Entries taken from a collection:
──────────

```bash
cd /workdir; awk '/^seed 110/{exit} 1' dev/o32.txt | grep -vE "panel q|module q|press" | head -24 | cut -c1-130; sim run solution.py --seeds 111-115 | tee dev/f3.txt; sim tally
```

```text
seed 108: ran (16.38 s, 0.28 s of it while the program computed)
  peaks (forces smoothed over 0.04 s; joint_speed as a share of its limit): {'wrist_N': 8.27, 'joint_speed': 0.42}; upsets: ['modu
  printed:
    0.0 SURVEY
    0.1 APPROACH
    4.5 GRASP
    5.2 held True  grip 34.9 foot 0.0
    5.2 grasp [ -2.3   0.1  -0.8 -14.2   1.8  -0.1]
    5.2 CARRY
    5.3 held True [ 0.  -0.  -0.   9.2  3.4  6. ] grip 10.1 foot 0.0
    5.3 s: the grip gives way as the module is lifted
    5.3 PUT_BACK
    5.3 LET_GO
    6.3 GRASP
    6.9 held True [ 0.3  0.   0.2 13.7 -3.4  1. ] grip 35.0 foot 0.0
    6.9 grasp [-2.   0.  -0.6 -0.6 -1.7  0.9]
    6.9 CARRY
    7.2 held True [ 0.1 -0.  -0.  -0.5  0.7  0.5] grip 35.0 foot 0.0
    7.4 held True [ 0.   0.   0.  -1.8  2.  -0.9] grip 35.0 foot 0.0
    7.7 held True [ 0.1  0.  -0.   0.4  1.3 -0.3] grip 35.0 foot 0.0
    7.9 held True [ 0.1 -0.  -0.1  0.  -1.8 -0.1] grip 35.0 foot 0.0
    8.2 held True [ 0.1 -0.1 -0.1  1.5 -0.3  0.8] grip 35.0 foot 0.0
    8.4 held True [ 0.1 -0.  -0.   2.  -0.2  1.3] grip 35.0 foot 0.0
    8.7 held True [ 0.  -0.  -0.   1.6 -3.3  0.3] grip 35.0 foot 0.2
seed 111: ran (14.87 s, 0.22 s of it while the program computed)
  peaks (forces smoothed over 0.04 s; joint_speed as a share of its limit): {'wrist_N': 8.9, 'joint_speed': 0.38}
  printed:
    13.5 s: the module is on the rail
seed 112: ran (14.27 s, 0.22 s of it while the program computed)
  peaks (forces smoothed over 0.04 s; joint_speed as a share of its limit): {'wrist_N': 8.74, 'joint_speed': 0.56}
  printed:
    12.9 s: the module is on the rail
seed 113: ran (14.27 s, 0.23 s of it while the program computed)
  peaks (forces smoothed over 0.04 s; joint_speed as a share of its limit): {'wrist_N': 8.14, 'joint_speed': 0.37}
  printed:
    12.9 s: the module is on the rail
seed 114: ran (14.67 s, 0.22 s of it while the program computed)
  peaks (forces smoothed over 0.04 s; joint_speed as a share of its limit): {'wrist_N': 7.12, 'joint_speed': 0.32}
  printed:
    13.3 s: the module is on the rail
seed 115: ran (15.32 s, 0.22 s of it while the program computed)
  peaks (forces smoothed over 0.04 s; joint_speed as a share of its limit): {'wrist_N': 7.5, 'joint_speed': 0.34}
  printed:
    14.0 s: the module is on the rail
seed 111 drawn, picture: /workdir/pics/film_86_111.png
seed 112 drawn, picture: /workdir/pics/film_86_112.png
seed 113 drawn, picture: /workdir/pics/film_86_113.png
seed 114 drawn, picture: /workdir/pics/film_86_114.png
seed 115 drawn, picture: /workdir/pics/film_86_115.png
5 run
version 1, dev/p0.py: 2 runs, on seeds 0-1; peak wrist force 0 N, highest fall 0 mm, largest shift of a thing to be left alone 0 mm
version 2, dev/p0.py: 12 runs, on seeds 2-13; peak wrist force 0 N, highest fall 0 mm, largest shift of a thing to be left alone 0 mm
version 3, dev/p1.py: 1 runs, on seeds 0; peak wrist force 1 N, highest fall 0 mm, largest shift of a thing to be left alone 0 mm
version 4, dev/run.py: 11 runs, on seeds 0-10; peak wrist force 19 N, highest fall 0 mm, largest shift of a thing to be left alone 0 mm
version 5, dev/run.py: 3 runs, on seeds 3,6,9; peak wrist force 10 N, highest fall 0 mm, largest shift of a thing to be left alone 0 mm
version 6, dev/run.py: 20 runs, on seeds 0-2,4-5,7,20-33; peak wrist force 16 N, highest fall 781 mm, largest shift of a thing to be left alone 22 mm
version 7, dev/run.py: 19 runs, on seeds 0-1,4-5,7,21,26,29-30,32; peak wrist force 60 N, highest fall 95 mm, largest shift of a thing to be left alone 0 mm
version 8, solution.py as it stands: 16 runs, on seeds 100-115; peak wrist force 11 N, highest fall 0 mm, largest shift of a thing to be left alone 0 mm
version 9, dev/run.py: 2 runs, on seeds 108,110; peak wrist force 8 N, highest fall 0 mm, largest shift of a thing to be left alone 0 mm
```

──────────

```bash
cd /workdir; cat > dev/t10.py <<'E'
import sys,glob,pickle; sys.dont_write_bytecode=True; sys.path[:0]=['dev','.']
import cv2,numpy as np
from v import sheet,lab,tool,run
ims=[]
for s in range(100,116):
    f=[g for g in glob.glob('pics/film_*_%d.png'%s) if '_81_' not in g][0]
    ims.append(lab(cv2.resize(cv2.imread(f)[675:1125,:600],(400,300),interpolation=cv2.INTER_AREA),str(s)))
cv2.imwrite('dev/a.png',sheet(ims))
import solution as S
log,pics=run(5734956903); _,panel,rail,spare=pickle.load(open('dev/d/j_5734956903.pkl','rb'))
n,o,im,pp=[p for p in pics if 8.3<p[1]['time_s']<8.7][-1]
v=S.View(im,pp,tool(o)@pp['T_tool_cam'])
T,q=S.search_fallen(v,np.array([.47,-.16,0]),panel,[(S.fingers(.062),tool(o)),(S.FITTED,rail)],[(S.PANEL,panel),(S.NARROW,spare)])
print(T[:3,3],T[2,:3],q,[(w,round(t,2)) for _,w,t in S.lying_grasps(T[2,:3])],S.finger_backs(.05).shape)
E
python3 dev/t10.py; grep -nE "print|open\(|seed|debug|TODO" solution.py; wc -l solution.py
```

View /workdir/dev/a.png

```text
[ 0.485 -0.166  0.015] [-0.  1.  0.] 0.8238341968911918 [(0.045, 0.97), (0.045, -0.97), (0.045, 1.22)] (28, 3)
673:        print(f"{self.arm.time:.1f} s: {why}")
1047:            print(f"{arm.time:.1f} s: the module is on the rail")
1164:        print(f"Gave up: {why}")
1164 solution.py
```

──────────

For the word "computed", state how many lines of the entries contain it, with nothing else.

6